LA PAZ - O presidente Evo Morales, da Bolívia, autorizou ontem a petroleira estatal a buscar sócios estrangeiros, sejam estatais ou privados, para iniciarem uma "agressiva política" de exploração de hidrocarbonetos. Um segundo decreto promulgado pelo presidente determinou que a Yacimientos Petrolíferos Fiscales Bolivianos (YPFB) poderá iniciar a exploração de reservas no Norte de La Paz em sociedade com empresas estrangeiras.

Morales havia antecipado na sexta-feira que o sócio para a exploração em La Paz será a estatal Petróleos de Venezuela SA (PDVSA), que já assinou um acordo, embora o decreto promulgado ontem não mencione o fato. "Se a YPFB não tiver recursos econômicos suficientes, poderá associar-se com empresas estatais de todo o mundo e também com empresas transnacionais.
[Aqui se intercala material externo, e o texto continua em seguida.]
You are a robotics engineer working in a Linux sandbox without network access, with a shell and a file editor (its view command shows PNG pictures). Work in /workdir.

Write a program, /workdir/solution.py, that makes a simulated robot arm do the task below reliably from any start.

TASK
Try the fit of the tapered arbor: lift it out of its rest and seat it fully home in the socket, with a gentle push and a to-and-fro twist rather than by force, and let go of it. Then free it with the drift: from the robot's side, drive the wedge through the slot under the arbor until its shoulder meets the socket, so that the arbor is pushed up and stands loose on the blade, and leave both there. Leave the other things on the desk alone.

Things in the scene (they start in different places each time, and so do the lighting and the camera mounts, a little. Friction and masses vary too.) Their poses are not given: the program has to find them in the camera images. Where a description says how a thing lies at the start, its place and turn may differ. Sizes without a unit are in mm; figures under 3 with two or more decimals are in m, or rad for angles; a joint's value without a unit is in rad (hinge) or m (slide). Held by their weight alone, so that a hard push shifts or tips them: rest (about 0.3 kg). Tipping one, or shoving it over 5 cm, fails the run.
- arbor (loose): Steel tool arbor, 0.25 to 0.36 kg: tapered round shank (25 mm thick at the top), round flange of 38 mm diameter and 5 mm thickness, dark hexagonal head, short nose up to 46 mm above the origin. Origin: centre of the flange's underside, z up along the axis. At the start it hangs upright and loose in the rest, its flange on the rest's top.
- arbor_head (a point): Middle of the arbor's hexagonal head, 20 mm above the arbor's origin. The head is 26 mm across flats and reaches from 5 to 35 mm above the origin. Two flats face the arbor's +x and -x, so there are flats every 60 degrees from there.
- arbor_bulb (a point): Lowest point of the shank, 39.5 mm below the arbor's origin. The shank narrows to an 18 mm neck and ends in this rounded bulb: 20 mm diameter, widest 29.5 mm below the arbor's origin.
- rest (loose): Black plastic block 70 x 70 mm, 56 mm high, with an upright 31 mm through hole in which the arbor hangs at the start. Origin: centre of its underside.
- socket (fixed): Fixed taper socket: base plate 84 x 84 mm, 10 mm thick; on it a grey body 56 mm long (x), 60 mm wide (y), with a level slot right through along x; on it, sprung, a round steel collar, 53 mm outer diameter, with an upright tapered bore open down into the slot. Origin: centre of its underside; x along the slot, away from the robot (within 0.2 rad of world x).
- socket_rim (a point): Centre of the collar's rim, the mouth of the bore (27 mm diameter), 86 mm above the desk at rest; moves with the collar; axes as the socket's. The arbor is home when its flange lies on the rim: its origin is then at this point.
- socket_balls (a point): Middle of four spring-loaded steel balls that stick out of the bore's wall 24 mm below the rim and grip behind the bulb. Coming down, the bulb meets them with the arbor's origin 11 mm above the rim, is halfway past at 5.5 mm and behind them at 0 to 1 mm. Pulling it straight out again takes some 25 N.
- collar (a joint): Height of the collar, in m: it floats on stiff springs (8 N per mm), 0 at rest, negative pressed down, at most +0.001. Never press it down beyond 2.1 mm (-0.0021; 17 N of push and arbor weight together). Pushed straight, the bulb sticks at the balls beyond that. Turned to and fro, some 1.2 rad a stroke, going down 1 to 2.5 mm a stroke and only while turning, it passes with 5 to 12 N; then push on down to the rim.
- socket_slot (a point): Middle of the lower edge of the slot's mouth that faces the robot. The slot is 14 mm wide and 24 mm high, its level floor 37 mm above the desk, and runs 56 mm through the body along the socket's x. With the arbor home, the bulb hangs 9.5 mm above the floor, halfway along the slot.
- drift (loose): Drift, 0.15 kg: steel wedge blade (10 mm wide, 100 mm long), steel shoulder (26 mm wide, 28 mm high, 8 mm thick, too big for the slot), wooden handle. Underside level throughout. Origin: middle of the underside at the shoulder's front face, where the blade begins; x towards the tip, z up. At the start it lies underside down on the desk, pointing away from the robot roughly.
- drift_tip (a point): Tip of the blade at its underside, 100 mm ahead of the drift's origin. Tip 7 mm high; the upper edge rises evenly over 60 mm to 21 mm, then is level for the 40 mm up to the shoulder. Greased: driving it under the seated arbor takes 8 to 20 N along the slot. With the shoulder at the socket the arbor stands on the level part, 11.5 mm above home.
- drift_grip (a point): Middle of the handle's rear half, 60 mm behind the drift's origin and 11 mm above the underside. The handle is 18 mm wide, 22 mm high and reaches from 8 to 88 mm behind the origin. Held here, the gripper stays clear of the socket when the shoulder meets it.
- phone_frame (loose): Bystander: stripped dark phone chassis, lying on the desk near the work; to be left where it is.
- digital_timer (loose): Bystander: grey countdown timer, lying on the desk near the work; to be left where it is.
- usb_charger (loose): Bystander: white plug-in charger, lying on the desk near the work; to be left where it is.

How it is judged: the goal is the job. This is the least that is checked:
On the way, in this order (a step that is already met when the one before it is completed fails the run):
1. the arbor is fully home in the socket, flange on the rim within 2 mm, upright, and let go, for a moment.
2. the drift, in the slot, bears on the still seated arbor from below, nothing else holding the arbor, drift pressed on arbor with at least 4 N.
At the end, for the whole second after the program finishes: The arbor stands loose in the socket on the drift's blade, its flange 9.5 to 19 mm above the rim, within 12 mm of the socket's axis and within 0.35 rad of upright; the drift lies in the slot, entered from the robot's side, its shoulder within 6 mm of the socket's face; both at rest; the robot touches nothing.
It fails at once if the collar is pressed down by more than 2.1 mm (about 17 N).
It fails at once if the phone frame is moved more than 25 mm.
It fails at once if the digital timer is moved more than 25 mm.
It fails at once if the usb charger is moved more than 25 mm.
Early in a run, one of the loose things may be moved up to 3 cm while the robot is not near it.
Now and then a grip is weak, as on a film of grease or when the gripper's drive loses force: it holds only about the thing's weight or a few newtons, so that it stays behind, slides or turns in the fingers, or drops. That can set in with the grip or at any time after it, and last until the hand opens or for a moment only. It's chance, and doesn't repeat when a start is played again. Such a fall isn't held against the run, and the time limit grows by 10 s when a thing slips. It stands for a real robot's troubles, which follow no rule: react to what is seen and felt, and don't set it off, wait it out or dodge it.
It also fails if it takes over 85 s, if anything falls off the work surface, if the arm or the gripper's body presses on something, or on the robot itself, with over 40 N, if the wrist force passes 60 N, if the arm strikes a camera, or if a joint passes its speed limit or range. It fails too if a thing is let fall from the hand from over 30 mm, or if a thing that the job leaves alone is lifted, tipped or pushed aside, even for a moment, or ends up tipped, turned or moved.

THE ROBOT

E se não houver (interessados) poderá abrir uma licitação", disse em entrevista à imprensa no Palácio Presidencial.

"Queremos acelerar uma política agressiva de exploração", acrescentou o presidente, que em maio do ano passado nacionalizou os hidrocarbonetos e transformou as multinacionais em sócias da YPFB, a estatal que agora tem o controle do setor petroleiro, embora não disponha de capital e tecnologia para assumir a tarefa sozinha, segundo os especialistas. "A Bolívia tem muitas reservas, mas falta explorá-las", acrescentou.

Uma das primeiras tarefas da estatal será quantificar as reservas, depois de contraditórios informes anteriores. Estima-se que as reservas de gás natural do país sejam as segundas maiores da América do Sul, depois das da Venezuela. Sábado, o presidente tomou posse de forma simbólica das refinarias que seu governo recuperou da brasileira Petrobras, embora as negociações para concretizar a transferência devam se prolongar por dois meses. A Bolívia aceitou pagar US$ 112 milhões por essas unidades que haviam sido privatizadas em 1999.

O governante reconheceu que os investimentos das empresas que aceitaram assinar novos contratos podem demorar, pelo que decidiu "acelerar" a exploração buscando outros sócios.
A Bolívia produz diariamente cerca de 27 milhões de metros cúbicos de gás. O país exporta 26 milhões de metros cúbicos/dia para o Brasil, 5,5 milhões para a Argentina e o restante vai para o mercado local. Mas a Bolívia tem compromissos para aumentar o volume de exportação e, portanto, precisa de forma urgente aumentar a produção. A nacionalização determinada pelo governo paralisou os investimentos no setor.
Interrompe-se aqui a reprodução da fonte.